Poetry Friday - (Every now and then, someone expresses regret that I stopped posting poems here. Color me appeased. The one below is hardcore meta-poetry, based loosely on an actual conversation between my two favorite 20th Century poets, who, naturally, didn't like each other all that much.)
The Subject Was Bric-a-Brac
Frost and Stevens at Key West sit looking
neither out far, nor in deep, nor at nothing.
Nor at each other, save in sidelong glances.
Other bathers sprawl on other chaises
further down the sloping sands. Somebody's
uncle seems to try to read the shadows
of fluttering gulls, while from the trees, the tone
of some bird's song is stubbornly its own.
A sad man gives no quarter to another
merely for also being sad. With a
nod of his massive head, Stevens says, "Robert,
your trouble is your poems are full of subjects."
Frost works his brow, deepening deep cracks.
"Well, your damn poems are full of bric-a-brac."
They rest. There has been attack and counterattack.
Below the beach, in ceaseless repetitions,
the surf gutters and crests like reputations.
© 1998, 2004 Jim Henley
Music Notes - The new Mary Chapin Carpenter songs available from the Morning Edition episode page sound pretty good - less overproduced than typical "radio country," even less so than some of her own past hits, but still full-sounding. ("Grand Central Station" is pretty stark.)
Transuranic Heavy Elements May Not Be Used Where There Is Life - Unwinding tonight by checking out Sappher & Steel websites.
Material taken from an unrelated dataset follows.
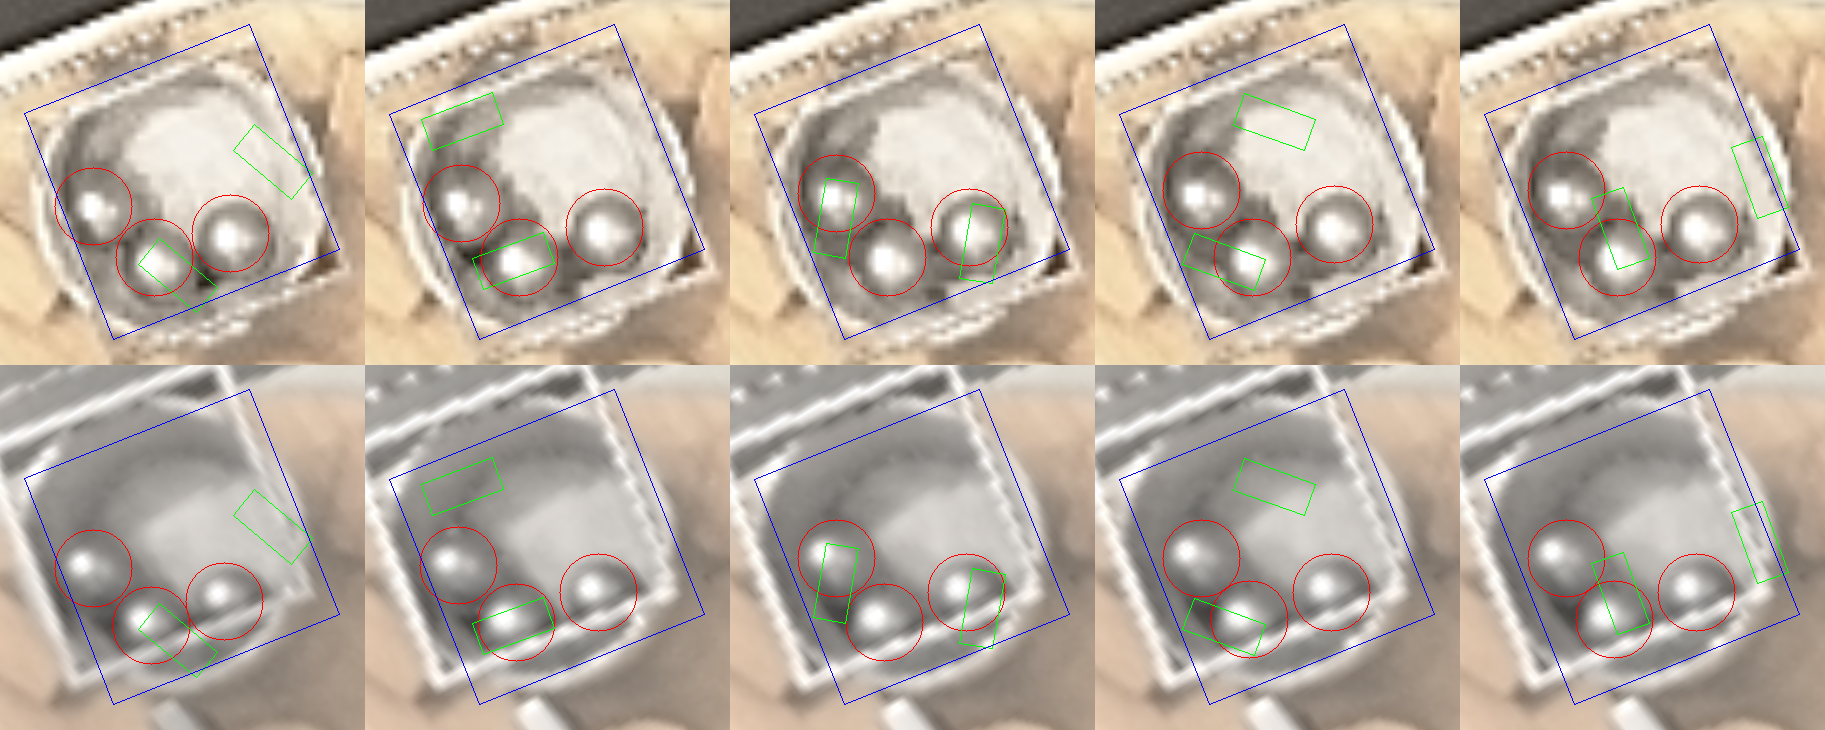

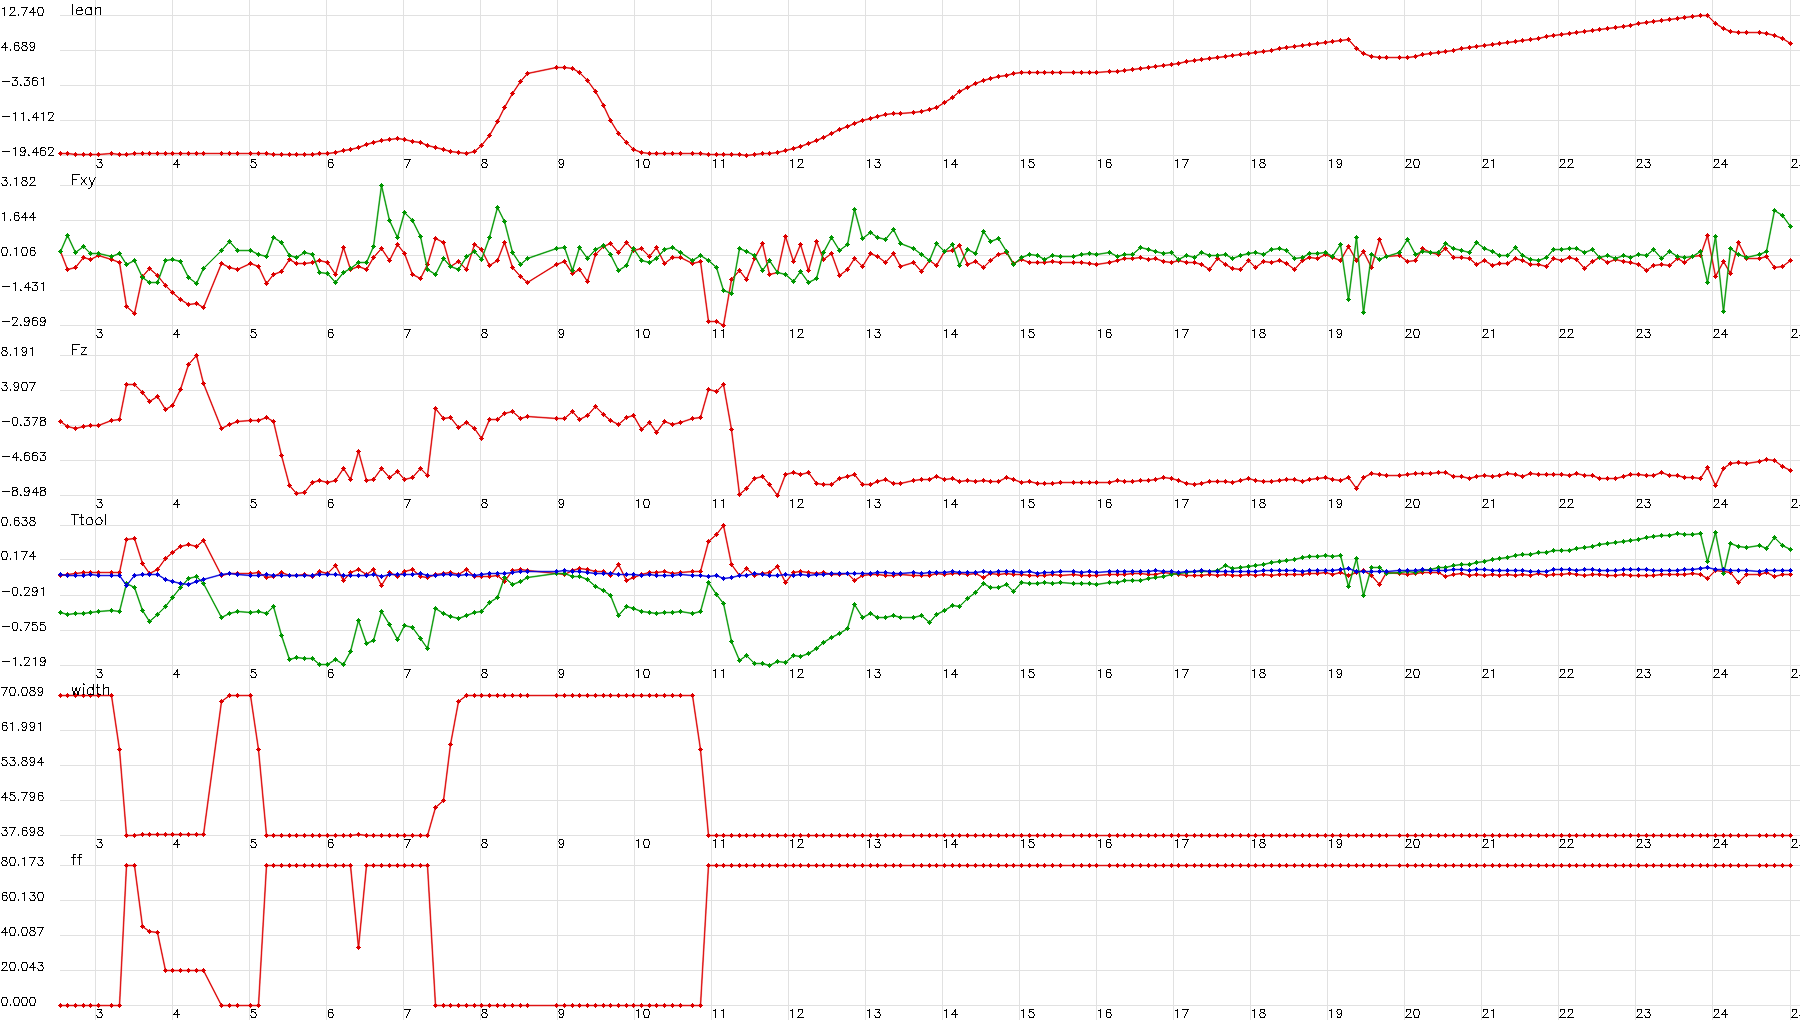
I've never seen the somewhat legendary British science fantasy series about two (more or less) time policemen, but it's sounded intriguing. Now I learn there is finally a complete Region 1 DVD set. Via the sapphire & steel q&a site I discovered The Anorak's Guide to the series, and - comics bloggers note - the Look-In comic strip adaptation archives. The comics are not exactly up to code, they have their moments. Johanna might appreciate Sapphire's agency - Steel is as likely to call on her to save him as the reverse.
Stop Thinking Some More! - I've updated yesterday's popular item on the "Protecting" "Children" from Peer-to-Peer "Pornography" Act of 2003.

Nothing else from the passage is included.